Ratings agency Standard & Poor's downgraded Dexia's core entities on Tuesday for the second time in a week and said on Wednesday it may cut FSA's top rating, pointing to losses the unit had made on mortgage-backed debt.

"That's not something you can improvise on in one night or even two days" Dexia Chairman Jean-Luc Dehaene, a former Belgian premier, said of FSA.

Mariani told a conference call that the option of isolating FSA from the group would be far from simple, adding that a decision on the U.S. unit would be taken in the coming weeks.

A source close to the talks said Belgium would provide 60.5 percent of the guarantee, France 36.5 percent and Luxembourg 3 percent.

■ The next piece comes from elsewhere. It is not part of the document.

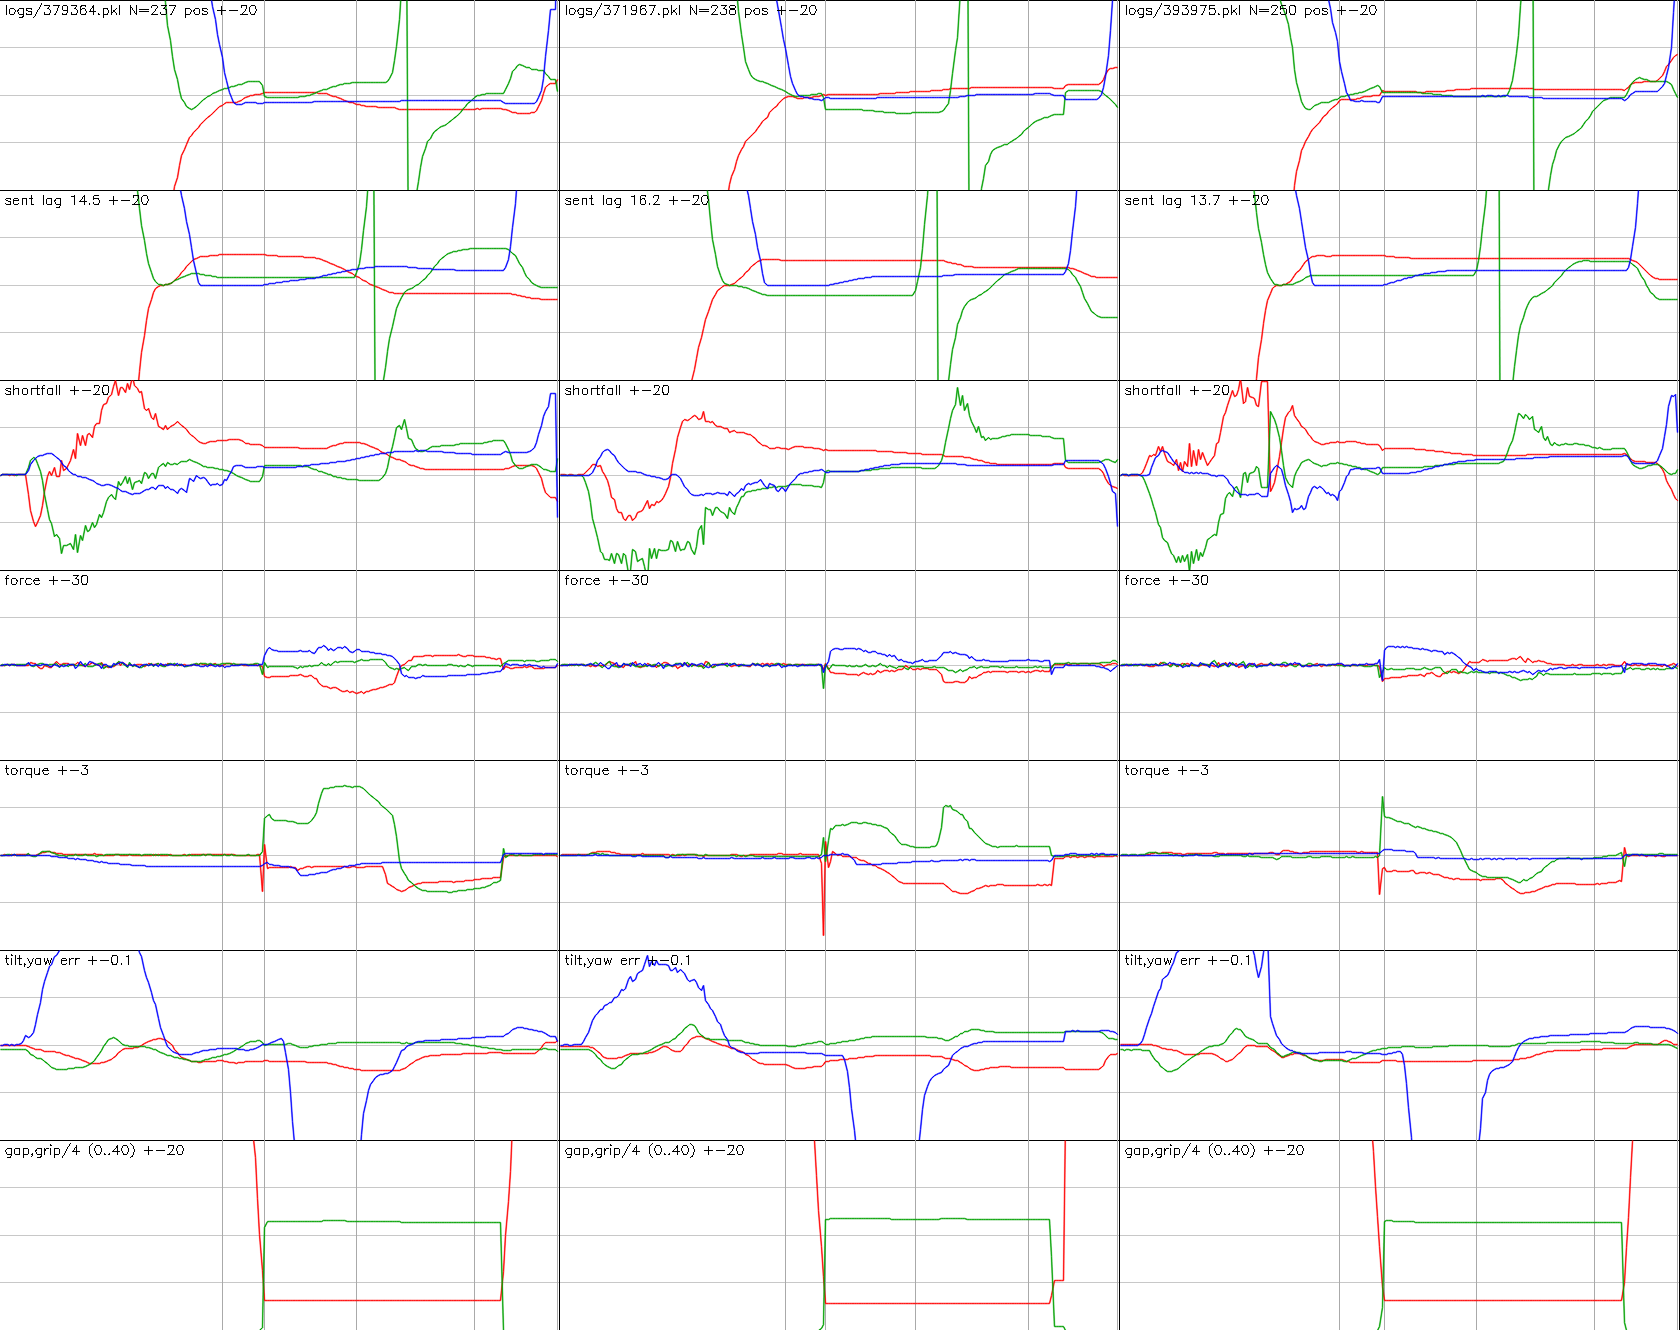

Dexia's situation was complicated by the fact that it is largely in the hands of public bodies, including Belgium's three regions and local authorities, which signed up for last week's capital injection at 9.90 euros per share.

Rival Fortis was dismantled by the Dutch, Belgian and Luxembourg governments and part sold to France's BNP Paribas at the weekend, leaving shareholders little. Analysts believed a similar carve-up of Dexia was highly unlikely.

"There are no rules," Belgian Finance Minister Didier Reynders replied to a question on the different types of rescue.

Leterme urged depositors on Tuesday not to withdraw funds from Dexia, vowing the government would stand by the bank.

Reynders said Belgium was likely to raise its deposit guarantees to 100,000 euros from 20,000 euros now.